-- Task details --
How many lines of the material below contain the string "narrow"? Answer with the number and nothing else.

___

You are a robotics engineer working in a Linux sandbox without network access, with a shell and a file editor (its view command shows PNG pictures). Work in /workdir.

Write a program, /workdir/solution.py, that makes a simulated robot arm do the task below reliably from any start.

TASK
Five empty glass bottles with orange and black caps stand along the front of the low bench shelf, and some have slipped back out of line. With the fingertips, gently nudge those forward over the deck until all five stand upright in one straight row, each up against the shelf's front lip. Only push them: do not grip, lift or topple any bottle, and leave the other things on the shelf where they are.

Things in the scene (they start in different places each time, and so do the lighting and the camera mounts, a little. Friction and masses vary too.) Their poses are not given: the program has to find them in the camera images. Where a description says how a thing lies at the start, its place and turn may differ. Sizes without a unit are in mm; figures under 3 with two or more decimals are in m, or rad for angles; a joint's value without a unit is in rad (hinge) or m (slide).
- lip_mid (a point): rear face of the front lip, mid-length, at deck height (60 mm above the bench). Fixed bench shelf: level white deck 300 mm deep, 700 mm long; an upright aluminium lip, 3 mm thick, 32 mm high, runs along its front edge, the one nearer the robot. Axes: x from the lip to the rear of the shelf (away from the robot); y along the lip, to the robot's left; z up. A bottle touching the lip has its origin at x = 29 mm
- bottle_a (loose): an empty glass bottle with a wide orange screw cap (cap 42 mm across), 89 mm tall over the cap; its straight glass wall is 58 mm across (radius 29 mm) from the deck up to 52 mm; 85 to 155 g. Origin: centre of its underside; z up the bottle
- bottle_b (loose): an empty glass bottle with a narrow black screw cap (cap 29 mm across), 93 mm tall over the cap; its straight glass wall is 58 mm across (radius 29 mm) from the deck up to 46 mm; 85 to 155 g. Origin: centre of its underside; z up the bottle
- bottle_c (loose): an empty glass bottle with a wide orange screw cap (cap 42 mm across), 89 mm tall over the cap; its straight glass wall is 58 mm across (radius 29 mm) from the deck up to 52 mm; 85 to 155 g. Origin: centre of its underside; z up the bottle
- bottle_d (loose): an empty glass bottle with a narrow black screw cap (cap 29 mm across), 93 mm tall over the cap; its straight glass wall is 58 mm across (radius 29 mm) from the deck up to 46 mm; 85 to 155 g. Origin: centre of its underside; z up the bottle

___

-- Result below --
2